New Delhi: The motion to introduce a private member's bill seeking to set up a panel for the preparing the Uniform Civil Code was adopted in the Rajya Sabha on Friday. The controversial bill titled 'The Uniform Civil Code in India Bill, 2020' was introduced in the Upper House of the Parliament by BJP MP Kirodi Lal Meena amid strong protest by opposition parties.
Meena moved for leave of the House to introduce the Bill which will provide for the formation of the national inspection and investigation committee for chalking out the Uniform Civil Code and implementing it across the country.
The move drew loud protests from the opposition parties including the Congress, CPI, CPI(M), Trinamool Congress who alleged that the introduction of the bill will destroy the social fabric and the unity in diversity prevalent in the country.
"We have a private members' Bill that is totally unconstitutional, unethical, anti-secular. It is being introduced as a private member's Bill by an indulgent government to test the waters in a very dangerous game. This is brinkmanship," Jawhar Sircar of the Trinamool Congress said."There is still time to refrain from making demonstrations of a temporary majority and inflict one sided opinion on a very secular and plural India," he added.
MDMK MP Vaiko accused the ruling dispensation of "implementing one after another agenda of the RSS and BJP" and said,"They have finished Kashmir. Now they have come to common civil code." He said it is leading towards "disaster of the country and its disintegration and minority people are terribly hurt".
Abdul Wahab of Indian Union Muslim League (IUML) said the Bill has been attempted to be introduced many times in the past and "this is a sort of provocation deliberately the BJP" and asserted that the uniform civil code cannot be implemented in India.
Leader of the House, Piyush Goyal objected to the allegations of the Opposition members. "It is a legitimate right of a member to raise an issue, which is a directive principle of the Constitution...Let this subject be debated in the House.

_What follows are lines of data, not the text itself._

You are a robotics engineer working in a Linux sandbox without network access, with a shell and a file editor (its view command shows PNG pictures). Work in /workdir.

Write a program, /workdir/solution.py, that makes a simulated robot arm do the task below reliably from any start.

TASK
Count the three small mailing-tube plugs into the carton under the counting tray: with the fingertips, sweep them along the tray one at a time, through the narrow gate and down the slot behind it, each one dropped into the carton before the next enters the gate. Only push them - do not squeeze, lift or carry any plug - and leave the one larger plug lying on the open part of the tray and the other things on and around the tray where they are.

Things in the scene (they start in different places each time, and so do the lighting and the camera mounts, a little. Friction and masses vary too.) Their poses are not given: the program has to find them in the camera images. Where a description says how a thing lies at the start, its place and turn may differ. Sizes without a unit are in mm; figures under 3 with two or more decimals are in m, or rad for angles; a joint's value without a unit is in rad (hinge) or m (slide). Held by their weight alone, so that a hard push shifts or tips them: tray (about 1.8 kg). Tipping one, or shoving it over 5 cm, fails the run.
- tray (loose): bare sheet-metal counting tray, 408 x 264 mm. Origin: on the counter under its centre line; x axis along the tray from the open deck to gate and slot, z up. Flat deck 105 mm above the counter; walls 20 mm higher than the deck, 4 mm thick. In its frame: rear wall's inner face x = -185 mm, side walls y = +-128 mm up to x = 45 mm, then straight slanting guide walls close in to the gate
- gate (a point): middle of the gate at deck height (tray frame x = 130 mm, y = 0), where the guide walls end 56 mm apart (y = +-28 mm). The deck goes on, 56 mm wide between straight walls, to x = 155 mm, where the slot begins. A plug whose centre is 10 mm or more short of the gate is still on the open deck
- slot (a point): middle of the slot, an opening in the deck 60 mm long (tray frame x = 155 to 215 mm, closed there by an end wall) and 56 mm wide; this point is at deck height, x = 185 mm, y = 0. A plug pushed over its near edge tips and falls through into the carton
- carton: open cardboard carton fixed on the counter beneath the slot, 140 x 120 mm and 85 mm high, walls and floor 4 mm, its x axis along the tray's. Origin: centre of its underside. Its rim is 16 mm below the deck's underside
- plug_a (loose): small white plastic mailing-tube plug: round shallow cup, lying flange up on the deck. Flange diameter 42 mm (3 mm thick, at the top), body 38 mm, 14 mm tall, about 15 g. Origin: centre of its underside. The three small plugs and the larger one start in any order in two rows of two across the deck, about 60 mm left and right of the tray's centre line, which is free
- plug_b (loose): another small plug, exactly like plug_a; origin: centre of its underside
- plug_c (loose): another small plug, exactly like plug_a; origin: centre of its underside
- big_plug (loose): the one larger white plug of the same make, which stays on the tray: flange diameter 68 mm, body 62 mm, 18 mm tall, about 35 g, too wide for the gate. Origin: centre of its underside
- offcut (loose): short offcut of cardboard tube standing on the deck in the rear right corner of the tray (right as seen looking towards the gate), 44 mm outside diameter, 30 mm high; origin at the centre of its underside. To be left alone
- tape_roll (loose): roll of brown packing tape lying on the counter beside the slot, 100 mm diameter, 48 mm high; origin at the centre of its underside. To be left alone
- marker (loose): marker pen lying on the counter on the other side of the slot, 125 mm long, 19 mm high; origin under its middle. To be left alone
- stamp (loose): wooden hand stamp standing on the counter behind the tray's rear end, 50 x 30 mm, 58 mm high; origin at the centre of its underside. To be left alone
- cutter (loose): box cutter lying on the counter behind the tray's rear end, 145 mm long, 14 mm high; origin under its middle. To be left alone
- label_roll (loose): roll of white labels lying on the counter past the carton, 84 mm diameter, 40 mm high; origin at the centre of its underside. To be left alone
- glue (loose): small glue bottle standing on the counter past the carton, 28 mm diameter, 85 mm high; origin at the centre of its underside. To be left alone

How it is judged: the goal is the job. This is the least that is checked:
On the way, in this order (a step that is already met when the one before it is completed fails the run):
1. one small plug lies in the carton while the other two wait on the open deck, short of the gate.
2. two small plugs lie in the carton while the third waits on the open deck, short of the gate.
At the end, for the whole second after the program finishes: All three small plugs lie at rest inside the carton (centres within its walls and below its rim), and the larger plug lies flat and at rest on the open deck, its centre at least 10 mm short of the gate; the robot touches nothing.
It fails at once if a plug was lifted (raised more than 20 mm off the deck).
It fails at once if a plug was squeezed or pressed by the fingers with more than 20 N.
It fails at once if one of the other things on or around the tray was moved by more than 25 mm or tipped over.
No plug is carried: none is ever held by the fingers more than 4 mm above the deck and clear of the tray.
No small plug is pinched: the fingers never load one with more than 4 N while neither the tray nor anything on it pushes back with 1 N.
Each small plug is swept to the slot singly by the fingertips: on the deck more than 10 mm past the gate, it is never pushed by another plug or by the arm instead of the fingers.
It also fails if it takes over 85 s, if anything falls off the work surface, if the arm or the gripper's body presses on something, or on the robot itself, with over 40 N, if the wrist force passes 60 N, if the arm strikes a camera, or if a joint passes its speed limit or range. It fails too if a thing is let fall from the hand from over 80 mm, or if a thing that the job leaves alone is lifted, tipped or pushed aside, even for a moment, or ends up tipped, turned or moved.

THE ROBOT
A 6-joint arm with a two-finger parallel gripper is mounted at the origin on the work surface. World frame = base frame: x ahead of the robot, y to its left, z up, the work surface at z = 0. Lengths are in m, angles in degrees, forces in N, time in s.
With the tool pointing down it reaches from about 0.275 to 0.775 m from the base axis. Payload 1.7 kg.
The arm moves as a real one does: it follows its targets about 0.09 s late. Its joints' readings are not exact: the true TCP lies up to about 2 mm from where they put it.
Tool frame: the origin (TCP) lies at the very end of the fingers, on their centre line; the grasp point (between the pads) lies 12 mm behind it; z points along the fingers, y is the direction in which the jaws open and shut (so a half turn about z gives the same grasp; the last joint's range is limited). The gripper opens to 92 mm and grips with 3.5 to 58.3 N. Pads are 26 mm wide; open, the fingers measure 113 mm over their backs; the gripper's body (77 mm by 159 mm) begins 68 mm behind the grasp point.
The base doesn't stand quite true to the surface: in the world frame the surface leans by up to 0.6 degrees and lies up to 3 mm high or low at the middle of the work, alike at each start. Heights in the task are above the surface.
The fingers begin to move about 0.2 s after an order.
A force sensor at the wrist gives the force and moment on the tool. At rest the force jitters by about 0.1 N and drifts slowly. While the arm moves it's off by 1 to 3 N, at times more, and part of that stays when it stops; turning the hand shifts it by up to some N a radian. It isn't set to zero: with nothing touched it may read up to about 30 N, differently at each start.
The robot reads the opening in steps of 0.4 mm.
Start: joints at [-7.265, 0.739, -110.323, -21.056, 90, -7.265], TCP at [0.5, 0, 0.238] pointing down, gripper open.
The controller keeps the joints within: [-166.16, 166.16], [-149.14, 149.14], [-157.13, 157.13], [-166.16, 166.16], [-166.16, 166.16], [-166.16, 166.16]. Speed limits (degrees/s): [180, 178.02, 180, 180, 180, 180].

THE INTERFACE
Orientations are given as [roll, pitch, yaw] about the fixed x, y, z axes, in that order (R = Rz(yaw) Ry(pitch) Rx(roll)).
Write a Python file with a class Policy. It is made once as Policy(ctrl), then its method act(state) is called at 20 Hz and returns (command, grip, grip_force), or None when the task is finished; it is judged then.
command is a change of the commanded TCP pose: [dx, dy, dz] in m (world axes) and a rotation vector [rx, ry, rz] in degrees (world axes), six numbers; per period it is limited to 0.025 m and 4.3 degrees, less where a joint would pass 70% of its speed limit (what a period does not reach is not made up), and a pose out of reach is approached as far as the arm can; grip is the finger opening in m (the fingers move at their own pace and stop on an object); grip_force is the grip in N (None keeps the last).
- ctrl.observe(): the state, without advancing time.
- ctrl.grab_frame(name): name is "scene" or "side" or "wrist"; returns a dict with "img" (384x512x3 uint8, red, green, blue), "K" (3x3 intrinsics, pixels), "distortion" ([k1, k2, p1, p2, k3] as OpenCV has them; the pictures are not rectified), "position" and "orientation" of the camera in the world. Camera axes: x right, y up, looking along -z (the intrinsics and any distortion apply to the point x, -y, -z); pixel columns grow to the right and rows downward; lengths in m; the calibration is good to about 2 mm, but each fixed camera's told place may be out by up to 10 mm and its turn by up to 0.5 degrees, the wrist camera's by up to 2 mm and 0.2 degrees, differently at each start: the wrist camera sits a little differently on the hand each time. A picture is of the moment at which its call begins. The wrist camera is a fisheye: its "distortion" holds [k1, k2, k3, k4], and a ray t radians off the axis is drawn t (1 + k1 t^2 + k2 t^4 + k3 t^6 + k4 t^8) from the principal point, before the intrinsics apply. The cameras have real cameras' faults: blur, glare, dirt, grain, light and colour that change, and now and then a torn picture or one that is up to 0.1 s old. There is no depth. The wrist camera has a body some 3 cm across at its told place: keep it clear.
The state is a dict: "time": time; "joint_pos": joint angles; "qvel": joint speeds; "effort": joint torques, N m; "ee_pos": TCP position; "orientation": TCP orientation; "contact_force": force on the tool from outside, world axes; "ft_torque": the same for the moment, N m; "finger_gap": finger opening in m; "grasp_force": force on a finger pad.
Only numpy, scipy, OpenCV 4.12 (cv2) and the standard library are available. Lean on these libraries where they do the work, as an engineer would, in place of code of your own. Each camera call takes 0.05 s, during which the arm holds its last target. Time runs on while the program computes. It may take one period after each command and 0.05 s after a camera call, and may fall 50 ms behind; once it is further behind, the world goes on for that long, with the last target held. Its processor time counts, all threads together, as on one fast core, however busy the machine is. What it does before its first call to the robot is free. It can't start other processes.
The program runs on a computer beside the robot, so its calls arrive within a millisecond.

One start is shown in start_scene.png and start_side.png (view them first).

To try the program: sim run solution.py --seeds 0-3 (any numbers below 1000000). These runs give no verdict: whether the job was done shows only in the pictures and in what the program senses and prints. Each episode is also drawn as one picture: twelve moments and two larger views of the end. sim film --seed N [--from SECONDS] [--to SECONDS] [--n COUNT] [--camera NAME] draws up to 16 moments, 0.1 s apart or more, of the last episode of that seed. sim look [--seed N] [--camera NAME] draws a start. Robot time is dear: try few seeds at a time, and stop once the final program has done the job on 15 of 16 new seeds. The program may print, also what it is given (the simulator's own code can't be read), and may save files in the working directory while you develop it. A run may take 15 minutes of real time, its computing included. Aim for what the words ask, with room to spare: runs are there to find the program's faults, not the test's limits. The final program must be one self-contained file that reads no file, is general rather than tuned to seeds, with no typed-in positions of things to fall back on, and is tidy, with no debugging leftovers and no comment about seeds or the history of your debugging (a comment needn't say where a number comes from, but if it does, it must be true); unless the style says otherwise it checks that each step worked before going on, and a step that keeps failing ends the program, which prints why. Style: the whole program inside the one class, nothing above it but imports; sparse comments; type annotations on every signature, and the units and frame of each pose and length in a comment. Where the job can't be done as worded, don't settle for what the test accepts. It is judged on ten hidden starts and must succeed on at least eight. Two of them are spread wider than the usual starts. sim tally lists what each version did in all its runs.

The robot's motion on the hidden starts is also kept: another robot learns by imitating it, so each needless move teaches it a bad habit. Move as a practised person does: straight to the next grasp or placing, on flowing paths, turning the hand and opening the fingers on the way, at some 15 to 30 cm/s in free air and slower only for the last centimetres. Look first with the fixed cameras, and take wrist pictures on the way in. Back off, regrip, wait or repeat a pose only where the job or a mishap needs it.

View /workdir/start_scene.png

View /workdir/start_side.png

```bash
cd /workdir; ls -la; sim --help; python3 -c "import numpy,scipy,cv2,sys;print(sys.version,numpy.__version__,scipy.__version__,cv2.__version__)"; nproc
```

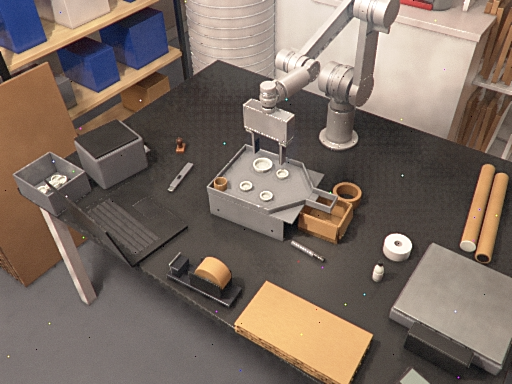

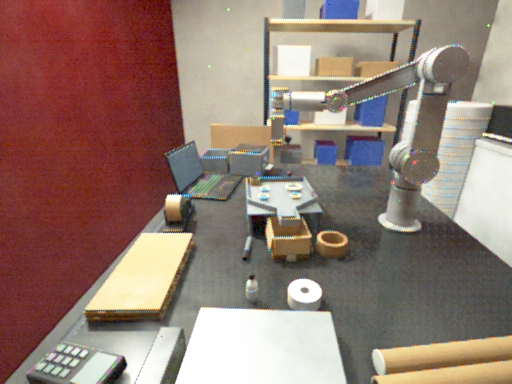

At this stage to cast aspersion on the government, to use the names of the very members of the constituent assembly to try to criticise at the introduction stage is uncalled for," he said.
Manoj Kumar Jha of the RJD said when the Bill came for introduction on many occasions earlier, the BJP requested Meena not to proceed further and good sense prevailed then. "I am witness to six such occasions. What has changed I don't know," he said, adding at a time when cities, villages and families have been "divided", if such Bill was brought it would further divide the country.
As the Opposition demanded withdrawal of the Bill, Rajya Sabha chairman Jagdeep Dhankhar called for division following which and the motion for introduction of the Bill was passed with 63 votes in favor and 23 against it. However, Meena later said that the he will not introduce the Bill today.